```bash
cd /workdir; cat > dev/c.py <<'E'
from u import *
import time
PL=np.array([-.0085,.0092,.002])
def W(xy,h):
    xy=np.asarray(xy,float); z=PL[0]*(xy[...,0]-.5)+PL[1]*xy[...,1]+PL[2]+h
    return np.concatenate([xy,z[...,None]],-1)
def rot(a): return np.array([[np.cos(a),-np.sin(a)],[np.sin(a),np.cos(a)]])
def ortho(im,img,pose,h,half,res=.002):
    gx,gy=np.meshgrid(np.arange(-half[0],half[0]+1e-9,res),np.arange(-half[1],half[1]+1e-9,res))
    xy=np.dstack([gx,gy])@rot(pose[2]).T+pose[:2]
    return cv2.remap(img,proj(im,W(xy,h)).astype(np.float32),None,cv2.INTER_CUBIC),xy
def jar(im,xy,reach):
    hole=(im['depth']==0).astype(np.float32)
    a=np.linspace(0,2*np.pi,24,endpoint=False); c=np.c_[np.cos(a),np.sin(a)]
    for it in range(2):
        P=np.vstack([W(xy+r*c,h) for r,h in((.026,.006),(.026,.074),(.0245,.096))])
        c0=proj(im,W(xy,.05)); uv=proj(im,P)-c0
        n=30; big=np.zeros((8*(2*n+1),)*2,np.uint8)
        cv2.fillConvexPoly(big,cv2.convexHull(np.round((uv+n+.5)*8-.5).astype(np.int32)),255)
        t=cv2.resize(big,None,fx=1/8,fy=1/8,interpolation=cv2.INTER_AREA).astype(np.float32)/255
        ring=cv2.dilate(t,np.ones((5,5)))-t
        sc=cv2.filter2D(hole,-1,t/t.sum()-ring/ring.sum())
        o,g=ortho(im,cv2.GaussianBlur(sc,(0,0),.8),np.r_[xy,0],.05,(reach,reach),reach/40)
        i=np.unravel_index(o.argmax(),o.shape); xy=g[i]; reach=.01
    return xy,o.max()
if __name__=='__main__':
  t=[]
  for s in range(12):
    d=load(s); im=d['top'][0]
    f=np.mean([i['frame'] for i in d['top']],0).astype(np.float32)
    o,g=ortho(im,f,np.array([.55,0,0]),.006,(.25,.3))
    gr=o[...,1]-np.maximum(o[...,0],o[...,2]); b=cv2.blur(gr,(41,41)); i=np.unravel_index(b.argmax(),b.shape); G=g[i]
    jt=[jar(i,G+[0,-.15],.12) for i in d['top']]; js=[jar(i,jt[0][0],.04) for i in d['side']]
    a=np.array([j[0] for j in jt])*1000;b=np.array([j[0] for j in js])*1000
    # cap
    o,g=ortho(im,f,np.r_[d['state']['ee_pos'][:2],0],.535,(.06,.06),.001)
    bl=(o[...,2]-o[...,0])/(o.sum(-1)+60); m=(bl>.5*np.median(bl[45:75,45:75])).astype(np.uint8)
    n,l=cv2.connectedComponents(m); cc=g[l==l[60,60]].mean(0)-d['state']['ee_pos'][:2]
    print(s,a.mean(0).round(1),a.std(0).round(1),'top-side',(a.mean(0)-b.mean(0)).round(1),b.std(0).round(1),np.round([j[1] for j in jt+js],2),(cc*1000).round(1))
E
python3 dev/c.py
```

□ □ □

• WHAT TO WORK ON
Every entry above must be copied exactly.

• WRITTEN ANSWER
```bash
cd /workdir; cat > dev/c.py <<'E'
from u import *
import time
PL=np.array([-.0085,.0092,.002])
def W(xy,h):
    xy=np.asarray(xy,float); z=PL[0]*(xy[...,0]-.5)+PL[1]*xy[...,1]+PL[2]+h
    return np.concatenate([xy,z[...,None]],-1)
def rot(a): return np.array([[np.cos(a),-np.sin(a)],[np.sin(a),np.cos(a)]])
def ortho(im,img,pose,h,half,res=.002):
    gx,gy=np.meshgrid(np.arange(-half[0],half[0]+1e-9,res),np.arange(-half[1],half[1]+1e-9,res))
    xy=np.dstack([gx,gy])@rot(pose[2]).T+pose[:2]
    return cv2.remap(img,proj(im,W(xy,h)).astype(np.float32),None,cv2.INTER_CUBIC),xy
def jar(im,xy,reach):
    hole=(im['depth']==0).astype(np.float32)
    a=np.linspace(0,2*np.pi,24,endpoint=False); c=np.c_[np.cos(a),np.sin(a)]
    for it in range(2):
        P=np.vstack([W(xy+r*c,h) for r,h in((.026,.006),(.026,.074),(.0245,.096))])
        c0=proj(im,W(xy,.05)); uv=proj(im,P)-c0
        n=30; big=np.zeros((8*(2*n+1),)*2,np.uint8)
        cv2.fillConvexPoly(big,cv2.convexHull(np.round((uv+n+.5)*8-.5).astype(np.int32)),255)
        t=cv2.resize(big,None,fx=1/8,fy=1/8,interpolation=cv2.INTER_AREA).astype(np.float32)/255
        ring=cv2.dilate(t,np.ones((5,5)))-t
        sc=cv2.filter2D(hole,-1,t/t.sum()-ring/ring.sum())
        o,g=ortho(im,cv2.GaussianBlur(sc,(0,0),.8),np.r_[xy,0],.05,(reach,reach),reach/40)
        i=np.unravel_index(o.argmax(),o.shape); xy=g[i]; reach=.01
    return xy,o.max()
if __name__=='__main__':
  t=[]
  for s in range(12):
    d=load(s); im=d['top'][0]
    f=np.mean([i['frame'] for i in d['top']],0).astype(np.float32)
    o,g=ortho(im,f,np.array([.55,0,0]),.006,(.25,.3))
    gr=o[...,1]-np.maximum(o[...,0],o[...,2]); b=cv2.blur(gr,(41,41)); i=np.unravel_index(b.argmax(),b.shape); G=g[i]
    jt=[jar(i,G+[0,-.15],.12) for i in d['top']]; js=[jar(i,jt[0][0],.04) for i in d['side']]
    a=np.array([j[0] for j in jt])*1000;b=np.array([j[0] for j in js])*1000
    # cap
    o,g=ortho(im,f,np.r_[d['state']['ee_pos'][:2],0],.535,(.06,.06),.001)
    bl=(o[...,2]-o[...,0])/(o.sum(-1)+60); m=(bl>.5*np.median(bl[45:75,45:75])).astype(np.uint8)
    n,l=cv2.connectedComponents(m); cc=g[l==l[60,60]].mean(0)-d['state']['ee_pos'][:2]
    print(s,a.mean(0).round(1),a.std(0).round(1),'top-side',(a.mean(0)-b.mean(0)).round(1),b.std(0).round(1),np.round([j[1] for j in jt+js],2),(cc*1000).round(1))
E
python3 dev/c.py
```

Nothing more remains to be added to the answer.